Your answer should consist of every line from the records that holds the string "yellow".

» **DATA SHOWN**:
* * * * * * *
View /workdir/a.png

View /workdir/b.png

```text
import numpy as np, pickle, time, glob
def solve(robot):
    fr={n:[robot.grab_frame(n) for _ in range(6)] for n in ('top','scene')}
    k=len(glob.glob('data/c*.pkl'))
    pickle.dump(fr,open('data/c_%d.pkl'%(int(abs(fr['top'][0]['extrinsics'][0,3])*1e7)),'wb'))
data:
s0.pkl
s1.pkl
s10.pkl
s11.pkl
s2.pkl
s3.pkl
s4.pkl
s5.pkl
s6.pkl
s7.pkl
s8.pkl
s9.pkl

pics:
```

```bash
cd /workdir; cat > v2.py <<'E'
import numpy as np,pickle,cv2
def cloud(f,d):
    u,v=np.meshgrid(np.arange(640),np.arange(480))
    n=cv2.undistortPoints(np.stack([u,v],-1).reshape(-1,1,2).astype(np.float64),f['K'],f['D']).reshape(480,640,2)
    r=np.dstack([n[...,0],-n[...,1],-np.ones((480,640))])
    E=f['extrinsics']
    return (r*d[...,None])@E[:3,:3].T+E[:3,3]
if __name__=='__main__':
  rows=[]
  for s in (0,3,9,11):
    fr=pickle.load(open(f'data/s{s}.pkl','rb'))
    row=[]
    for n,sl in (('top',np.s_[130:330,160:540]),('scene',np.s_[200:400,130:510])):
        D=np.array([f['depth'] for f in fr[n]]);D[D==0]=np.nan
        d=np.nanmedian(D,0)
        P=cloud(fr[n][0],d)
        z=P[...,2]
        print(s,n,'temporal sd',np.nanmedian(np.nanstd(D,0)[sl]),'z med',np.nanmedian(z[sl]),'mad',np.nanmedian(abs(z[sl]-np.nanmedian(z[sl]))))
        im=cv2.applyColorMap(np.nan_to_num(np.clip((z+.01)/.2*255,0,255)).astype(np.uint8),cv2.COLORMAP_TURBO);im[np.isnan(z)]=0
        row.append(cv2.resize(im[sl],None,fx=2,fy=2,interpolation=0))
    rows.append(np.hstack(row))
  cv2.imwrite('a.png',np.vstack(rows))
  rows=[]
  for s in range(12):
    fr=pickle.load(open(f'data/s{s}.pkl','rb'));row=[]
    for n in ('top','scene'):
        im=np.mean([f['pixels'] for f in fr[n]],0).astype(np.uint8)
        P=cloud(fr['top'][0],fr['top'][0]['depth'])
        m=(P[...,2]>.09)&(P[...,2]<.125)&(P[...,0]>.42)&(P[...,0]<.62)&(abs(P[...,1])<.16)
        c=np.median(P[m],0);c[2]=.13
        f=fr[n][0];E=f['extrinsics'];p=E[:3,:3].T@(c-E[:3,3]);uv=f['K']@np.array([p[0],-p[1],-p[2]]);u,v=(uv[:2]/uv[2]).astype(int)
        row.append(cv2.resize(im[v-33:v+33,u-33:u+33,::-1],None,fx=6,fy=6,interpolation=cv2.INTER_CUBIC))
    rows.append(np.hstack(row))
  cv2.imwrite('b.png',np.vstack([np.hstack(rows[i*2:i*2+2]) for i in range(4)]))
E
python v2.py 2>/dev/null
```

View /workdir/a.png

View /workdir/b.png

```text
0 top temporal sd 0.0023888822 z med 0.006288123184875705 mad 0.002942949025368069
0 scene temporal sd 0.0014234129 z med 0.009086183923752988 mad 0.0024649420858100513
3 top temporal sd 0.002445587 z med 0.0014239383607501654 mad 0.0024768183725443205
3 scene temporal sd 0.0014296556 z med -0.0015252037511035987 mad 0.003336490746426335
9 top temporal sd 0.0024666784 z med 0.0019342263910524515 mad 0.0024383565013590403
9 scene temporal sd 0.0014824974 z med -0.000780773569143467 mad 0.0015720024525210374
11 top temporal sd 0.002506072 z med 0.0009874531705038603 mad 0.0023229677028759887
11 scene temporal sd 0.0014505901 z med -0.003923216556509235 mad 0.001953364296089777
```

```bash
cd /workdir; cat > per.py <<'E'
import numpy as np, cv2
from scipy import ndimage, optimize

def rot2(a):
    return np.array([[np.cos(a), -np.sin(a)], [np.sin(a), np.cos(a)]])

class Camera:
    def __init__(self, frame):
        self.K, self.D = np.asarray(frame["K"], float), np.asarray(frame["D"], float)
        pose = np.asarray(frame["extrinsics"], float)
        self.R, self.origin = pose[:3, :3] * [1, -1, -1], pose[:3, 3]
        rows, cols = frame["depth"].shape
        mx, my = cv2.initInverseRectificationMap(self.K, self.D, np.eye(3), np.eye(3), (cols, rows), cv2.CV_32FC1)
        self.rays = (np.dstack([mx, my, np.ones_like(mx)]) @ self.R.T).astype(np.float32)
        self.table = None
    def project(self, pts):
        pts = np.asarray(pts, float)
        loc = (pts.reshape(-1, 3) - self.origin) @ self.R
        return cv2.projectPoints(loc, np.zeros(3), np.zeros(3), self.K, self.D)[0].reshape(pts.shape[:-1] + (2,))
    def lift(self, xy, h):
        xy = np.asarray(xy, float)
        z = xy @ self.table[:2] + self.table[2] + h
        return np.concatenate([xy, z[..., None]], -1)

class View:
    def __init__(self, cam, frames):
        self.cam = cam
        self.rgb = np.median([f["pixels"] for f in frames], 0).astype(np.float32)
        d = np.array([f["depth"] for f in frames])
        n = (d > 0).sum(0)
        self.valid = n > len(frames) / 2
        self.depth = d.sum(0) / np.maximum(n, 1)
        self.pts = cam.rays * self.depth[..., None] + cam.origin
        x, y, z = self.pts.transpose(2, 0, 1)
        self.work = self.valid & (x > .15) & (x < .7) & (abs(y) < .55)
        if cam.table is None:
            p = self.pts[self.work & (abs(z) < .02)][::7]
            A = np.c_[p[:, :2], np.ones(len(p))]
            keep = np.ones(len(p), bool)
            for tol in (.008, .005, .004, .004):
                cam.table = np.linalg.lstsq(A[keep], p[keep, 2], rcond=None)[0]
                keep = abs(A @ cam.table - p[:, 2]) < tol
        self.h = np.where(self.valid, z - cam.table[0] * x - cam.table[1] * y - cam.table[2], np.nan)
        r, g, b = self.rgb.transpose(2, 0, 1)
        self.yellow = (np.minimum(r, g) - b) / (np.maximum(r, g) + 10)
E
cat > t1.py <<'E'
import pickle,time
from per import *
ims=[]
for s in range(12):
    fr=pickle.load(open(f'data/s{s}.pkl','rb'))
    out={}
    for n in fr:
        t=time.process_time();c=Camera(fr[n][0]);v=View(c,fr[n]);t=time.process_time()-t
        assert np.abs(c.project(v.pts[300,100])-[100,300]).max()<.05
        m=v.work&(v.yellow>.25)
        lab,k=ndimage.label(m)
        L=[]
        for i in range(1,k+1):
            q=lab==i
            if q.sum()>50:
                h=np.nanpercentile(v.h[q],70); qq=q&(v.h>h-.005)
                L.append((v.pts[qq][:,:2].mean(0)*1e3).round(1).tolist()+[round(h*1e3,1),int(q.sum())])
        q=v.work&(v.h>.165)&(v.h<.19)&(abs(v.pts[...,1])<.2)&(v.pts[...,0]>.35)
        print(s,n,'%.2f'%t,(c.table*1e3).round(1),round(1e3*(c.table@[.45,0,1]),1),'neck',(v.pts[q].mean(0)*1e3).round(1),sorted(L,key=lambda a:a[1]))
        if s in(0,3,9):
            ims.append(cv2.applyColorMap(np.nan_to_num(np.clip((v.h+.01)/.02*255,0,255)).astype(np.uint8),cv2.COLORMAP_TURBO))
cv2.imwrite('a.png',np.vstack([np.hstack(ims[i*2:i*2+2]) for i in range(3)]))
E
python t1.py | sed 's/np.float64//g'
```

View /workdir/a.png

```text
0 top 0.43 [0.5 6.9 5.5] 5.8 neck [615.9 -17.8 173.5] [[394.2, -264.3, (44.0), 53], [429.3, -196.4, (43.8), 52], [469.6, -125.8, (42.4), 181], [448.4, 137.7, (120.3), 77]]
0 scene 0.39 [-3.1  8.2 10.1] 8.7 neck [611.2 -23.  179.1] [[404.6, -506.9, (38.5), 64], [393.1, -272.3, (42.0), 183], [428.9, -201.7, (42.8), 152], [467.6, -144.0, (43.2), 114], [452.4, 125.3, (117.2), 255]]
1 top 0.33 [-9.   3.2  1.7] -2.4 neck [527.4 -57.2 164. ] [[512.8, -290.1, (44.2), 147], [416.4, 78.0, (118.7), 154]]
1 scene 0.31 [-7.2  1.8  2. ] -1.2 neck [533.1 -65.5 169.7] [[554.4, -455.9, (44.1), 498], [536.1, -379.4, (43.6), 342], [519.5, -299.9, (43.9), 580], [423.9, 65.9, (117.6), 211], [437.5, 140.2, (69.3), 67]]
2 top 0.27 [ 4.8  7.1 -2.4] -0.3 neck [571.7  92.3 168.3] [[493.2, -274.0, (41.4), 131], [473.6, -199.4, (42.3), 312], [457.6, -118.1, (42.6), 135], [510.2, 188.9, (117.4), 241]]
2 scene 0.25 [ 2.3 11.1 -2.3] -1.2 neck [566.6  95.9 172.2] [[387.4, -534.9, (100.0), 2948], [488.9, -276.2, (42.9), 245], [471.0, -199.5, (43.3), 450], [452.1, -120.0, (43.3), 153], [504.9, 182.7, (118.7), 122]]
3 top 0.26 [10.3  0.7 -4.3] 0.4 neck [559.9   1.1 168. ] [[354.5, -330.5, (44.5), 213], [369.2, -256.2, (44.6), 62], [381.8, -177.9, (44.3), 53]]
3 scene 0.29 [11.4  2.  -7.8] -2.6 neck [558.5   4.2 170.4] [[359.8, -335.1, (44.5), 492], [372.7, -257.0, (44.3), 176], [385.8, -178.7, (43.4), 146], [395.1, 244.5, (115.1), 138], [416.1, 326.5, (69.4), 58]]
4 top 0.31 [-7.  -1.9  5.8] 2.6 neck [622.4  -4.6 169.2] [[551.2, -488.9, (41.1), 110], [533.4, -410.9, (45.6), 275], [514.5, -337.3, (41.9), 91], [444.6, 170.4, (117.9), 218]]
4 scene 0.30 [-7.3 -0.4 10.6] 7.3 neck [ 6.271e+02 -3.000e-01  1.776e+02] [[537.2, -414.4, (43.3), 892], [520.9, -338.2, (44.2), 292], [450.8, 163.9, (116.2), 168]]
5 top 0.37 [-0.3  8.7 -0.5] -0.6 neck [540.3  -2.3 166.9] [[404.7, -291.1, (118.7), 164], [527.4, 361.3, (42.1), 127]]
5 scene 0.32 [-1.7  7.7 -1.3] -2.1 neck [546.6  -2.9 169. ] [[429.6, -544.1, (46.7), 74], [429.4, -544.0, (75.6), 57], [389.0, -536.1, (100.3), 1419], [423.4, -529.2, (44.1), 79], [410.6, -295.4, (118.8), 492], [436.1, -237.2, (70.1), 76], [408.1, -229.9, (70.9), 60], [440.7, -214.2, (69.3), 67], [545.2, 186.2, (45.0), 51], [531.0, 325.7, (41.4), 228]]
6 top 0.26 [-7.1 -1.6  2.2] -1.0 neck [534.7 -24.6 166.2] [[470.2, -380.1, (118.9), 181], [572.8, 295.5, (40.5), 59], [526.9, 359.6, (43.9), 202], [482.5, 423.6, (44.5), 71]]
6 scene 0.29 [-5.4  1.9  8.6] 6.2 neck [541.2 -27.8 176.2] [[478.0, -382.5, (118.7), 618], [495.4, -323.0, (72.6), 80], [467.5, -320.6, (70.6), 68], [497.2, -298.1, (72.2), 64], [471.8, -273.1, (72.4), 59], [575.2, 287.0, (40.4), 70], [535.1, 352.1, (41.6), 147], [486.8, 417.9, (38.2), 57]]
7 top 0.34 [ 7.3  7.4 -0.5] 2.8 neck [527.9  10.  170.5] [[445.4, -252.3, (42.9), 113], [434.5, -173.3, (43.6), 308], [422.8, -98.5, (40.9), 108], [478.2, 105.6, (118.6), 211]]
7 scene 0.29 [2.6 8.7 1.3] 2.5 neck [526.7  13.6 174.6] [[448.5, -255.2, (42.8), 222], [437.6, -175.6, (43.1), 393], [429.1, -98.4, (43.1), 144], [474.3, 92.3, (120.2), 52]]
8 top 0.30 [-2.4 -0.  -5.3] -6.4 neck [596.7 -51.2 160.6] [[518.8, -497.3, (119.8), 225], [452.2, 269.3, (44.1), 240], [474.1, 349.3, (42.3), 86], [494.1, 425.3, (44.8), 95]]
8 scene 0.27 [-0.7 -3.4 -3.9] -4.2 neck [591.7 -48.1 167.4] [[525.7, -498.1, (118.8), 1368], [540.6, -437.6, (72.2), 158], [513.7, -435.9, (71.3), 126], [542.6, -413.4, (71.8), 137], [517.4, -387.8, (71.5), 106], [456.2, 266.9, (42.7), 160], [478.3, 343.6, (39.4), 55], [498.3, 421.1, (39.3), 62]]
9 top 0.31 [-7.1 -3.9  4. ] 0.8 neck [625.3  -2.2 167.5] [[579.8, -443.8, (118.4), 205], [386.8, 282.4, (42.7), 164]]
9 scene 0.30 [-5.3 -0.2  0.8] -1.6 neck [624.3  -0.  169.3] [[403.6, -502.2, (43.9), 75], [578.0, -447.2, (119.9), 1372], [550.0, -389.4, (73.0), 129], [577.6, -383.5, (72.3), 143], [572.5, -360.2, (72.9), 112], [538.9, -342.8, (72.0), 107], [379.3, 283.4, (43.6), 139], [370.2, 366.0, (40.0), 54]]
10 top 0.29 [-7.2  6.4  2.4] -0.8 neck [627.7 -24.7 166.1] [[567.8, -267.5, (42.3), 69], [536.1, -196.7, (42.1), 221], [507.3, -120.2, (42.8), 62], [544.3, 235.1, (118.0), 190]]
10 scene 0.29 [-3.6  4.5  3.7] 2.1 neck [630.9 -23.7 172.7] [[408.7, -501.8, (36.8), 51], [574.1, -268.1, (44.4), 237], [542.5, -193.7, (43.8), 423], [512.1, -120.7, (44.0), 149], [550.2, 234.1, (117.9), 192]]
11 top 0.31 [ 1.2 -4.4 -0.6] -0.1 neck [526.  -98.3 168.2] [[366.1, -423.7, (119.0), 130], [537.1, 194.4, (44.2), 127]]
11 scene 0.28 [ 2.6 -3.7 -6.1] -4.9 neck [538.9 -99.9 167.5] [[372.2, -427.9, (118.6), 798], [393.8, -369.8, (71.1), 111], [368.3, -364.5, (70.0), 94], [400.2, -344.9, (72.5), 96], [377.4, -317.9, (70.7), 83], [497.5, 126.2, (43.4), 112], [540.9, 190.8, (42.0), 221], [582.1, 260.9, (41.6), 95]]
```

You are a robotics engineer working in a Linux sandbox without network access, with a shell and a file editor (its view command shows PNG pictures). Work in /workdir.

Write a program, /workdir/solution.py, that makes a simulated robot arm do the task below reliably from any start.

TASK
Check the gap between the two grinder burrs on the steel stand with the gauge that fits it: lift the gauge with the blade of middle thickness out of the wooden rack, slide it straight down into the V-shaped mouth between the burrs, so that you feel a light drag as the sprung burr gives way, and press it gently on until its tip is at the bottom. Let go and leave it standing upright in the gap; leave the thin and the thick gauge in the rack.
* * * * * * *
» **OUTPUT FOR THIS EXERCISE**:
        self.yellow = (np.minimum(r, g) - b) / (np.maximum(r, g) + 10)
        m=v.work&(v.yellow>.25)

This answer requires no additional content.